Wartime Elections Act


The Canadian Wartime Elections Act was a bill passed on September 20, 1917 by the Conservative government of Robert Borden during the Conscription Crisis of 1917 and was instrumental in pushing Liberals to join the Conservatives in the formation of the Canadian Unionist government. While the bill was an explicit attempt to get more votes for the government, it was also the first act giving women the vote in federal elections.
The Act gave the vote to the wives, widows, mothers, and sisters of soldiers serving overseas. They were the first women ever to be able to vote in Canadian federal elections and were also a group that was strongly in favour of conscription. The act also disenfranchised "enemy-alien" citizens naturalized after March 31, 1902 ; this meaning primarily German, Ukrainian, and Polish Canadians. Doukhobors, only in British Columbia, were partially disenfranchised for 37 years — 1919 to 1956 — first in provincial and then in 1934 in federal elections, but not in municipal or school board elections, because politicians feared their leader could dictate them to vote en block to influence an election.

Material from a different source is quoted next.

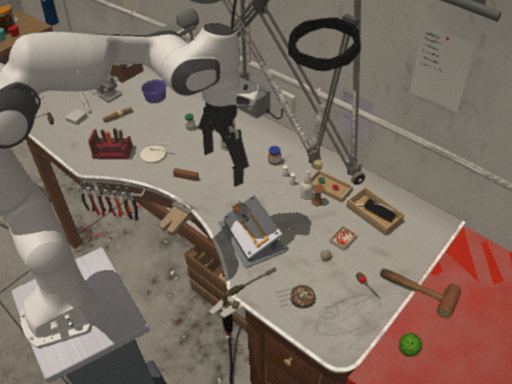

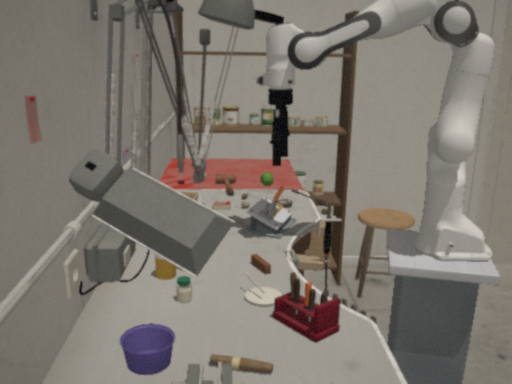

At the time the act was passed, it was justified through the patriotic fever surrounding World War I. While it was opposed by those who were disenfranchised and other opponents of the government, it was widely supported by the majority of Canadians.
The act was coupled with the Military Voters Act that further skewed the vote in favour of the Unionists. The two laws were effective in helping the government be re-elected in the 1917 election, but the Unionists were elected by a large enough margin that they would have won anyway. In the long run, however, the laws so alienated French-Canadians and recent immigrants that they would vote Liberal for decades, greatly hurting the Conservative Party.
After the war, the Act was repealed. Most women were enfranchised as of 24 May 1918.